In the simplest terms, a dedicated server is an entire physical server rented from a hosting provider and used by one organisation or individual. The term 'dedicated' refers to the fact that the hardware is dedicated to a single client: it is not shared with other tenants, as is the case with shared hosting or cloud VMs.
A dedicated server typically consists of a CPU (or multiple CPUs), RAM, one or more storage drives (SSD, NVMe, or HDD), a network interface card, and a connection to the data centre's network.

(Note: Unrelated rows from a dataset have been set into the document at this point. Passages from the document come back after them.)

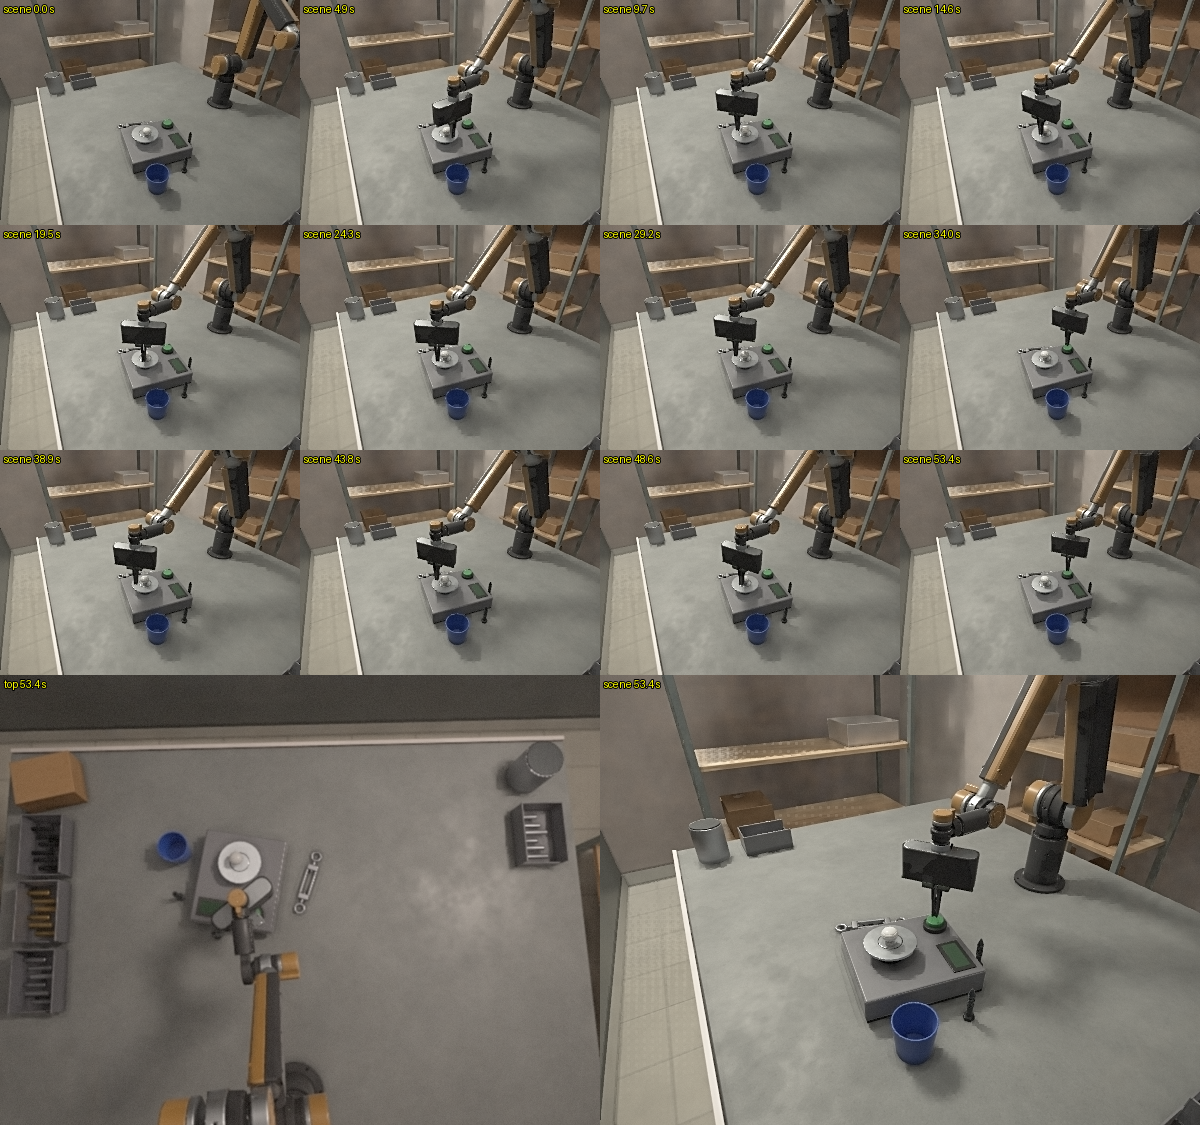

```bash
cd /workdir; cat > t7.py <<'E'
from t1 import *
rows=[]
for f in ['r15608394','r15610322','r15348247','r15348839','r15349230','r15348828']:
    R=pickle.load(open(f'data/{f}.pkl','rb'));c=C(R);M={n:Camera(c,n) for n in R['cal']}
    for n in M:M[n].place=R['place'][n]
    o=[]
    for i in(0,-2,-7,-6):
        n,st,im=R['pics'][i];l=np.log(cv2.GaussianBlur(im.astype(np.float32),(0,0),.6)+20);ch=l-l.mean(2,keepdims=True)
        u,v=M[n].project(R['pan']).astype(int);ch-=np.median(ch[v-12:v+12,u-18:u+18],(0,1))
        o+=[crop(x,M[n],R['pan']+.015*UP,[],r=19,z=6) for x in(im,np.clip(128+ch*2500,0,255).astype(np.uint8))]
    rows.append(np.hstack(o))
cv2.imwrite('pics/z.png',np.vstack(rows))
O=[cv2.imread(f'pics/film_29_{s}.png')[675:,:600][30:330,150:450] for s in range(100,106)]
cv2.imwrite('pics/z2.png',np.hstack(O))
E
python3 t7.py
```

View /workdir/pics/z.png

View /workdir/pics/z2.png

The hosting provider owns and maintains the physical hardware and the data centre infrastructure; the client controls everything at the software level: the operating system, installed applications, firewall rules, and user accounts.
💡 Example A dedicated game server for Minecraft or Ark Survival Evolved, a web server running a high-traffic e-commerce site, or a database server hosting sensitive financial data are all classic examples of dedicated server use cases.
How Does a Dedicated Server Work?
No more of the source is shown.